Food Feature: Scads of choices in Savannah

From old blood to new, Savannah College of Art and Design infuses city with life

Savannah is a longtime favorite destination for that masochistic sort of rootless modern tourist drawn to grand old houses and doddering aristocrats.

If you haven’t been in a while, you’ll probably remember the historic center as hauntingly beautiful — and creepily moribund. But, thanks to that relative newcomer and upstart the Savannah College of Art and Design, the city’s center is alive and kicking.

SCAD has pioneered a unique sort of “campus.” Rather than locating at a single site, the college acquired more than 40 existing buildings scattered through the city’s oldest sections — many of them threatened landmarks — to be used as classrooms, studios, offices and dorms. They range from a five-bay Italianate mansion built in 1853 to a 1925 streamlined modern department store.

Thirteen contain galleries, open to the public with free admission. Some of these show student work, as you might expect, but some mount rotating shows that include nationally known artists such as Robert Rauschenberg and Andy Warhol — and work that some Savannah fuddy- duddies probably wouldn’t even consider art, such as Sheldon Moldoff’s original drawings for Batman comic books, and anonymous animation cels for Archie cartoons. The college also operates several cafes, and a 1946 deco-style theater with a year-round calendar of films, lectures and performances.

All this means more than saving old buildings. It’s lodged new little nodes of activity all through the picturesque historic areas: Young people hang out at all hours, seemingly everywhere. There’s street life and spontaneity. A lively, contemporary sensibility has been injected where once only the formal and historic was revered. It makes Savannah a far more vibrant — and far less musty — place to visit.

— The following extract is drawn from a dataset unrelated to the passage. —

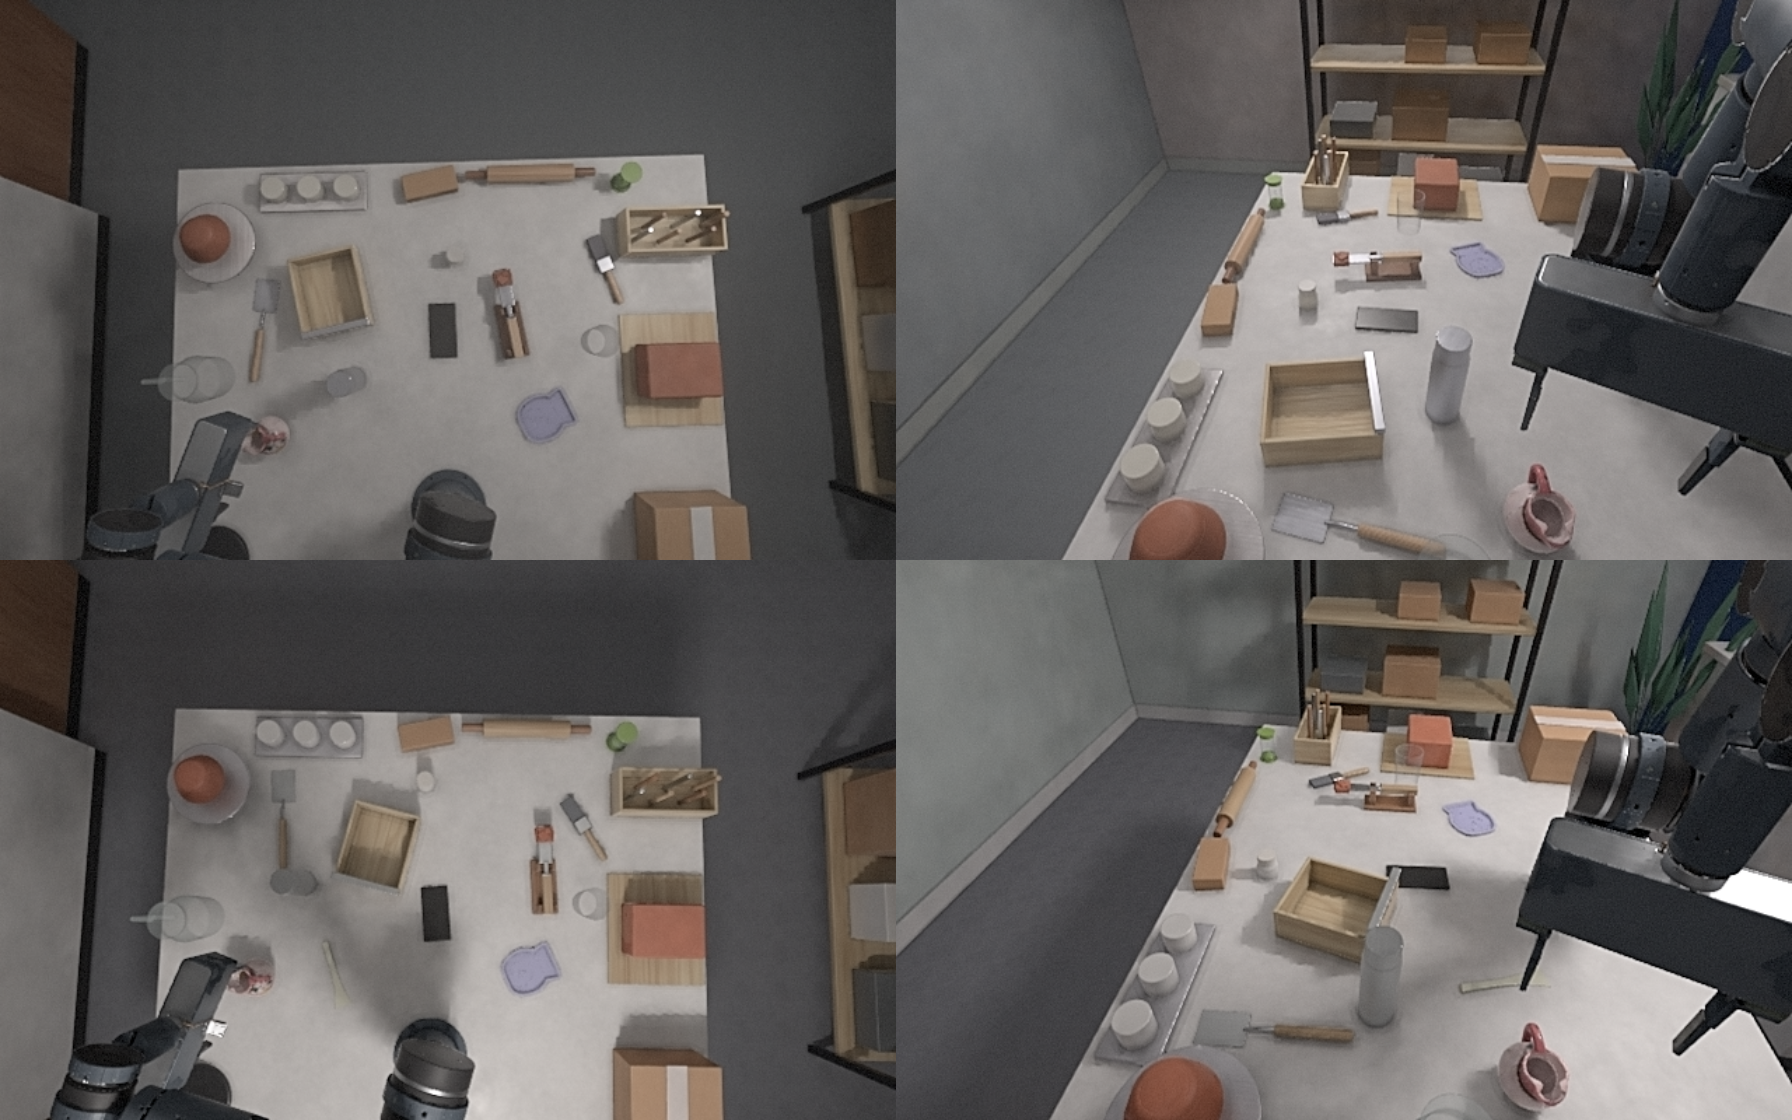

Poetter Hall, which overlooks Madison Square, was built in 1892 as the Savannah Volunteer Guards Armory. A three-story brick castle in the Romanesque Revival style, it has massive corner towers and lacy wrought iron balconies, and massive, deep-set glassed archways along the sidewalk. You can imagine it in its former faded glory, brickwork crying out to be repointed and the interior exuding the sickly aroma of mildew. But as with all the buildings SCAD has rescued, moldy disuse has been replaced with the fresh air of activity.

Through one of Poetter Hall’s arches, you can look into Exhibit A Gallery, which shows work of students, faculty and alumni, most of which is for sale. In the May Poetter Gallery, also located here, there’s a different selection every quarter of outstanding student work drawn from all the college’s various programs of study.

Denizens of contemporary loft culture will feel more at home snooping around Alexander Hall, a low-slung 1940s-era warehouse tucked under the Savannah River Bridge. At various times a grocery store and a beverage distribution center, it’s now home to SCAD’s painting and printmaking departments. The slightly acrid, unmistakable scents of linseed oil and turpentine waft through its halls, emanating from classrooms and from the 90 private graduate studios on the second floor.

The lobby area serves as an informal gallery, where in January you can see the annual “Big Picture” show of two-dimensional student works up to 8 feet long or tall, which are offered for sale at prices of $1,500 and under. Alexander Hall “Open Studio” nights are wildly popular events where you are liable to view cutting-edge canvasses, not Southern belles in hoops skirts. If you’re serious about taking in what’s on display at SCAD, catch the free shuttle during the monthly Gallery Hop, when all the galleries host simultaneous receptions. The next one is Jan. 9.

The traveler does not live on art alone, and even nourishment can be found at a historic SCAD-rescued facility. The Gryphon Tea Room occupies a circa-1920 pharmacy overlooking Madison Square. Fourteen original stained glass windows with a mortar-and-pestle motif convey the original purpose, and old-time furniture and crockery reinforce the ambience.

It’s open day and evening, but is best for breakfast or a light lunch, and for its ambitious selection of teas. There are 24 varieties, all loose leaf, ranging from the traditional Earl Grey to the inspirational Monk’s Prayer, a minty chamomile blend. Take advantage of the Gryphon’s opportunity to merge a SCAD experience with a semblance of historic gentility and stop between 4 and 6 p.m. for afternoon tea. Scones, fruit salad and finger sandwiches of anachronistic combos like ham and butter, and cucumber with cream cheese, hark back to the days when artists knew that their proper place in the world was to paint broody portraits of the rich and mighty. SCAD also operates two classic chrome diners: Bobbie’s, built in 1952, and the Streamline, from 1938.

Though the forced mixing of blue blood and new blood may have raised a few well-plucked local eyebrows, it has not, in the end, thrown this gracious old city into shock. Rather, it’s quickened the metabolism of the place.

“We’ve always had blue-haired ladies in pumps,” a Savannah friend observed. “Now we have blue-haired kids on roller skates, too.”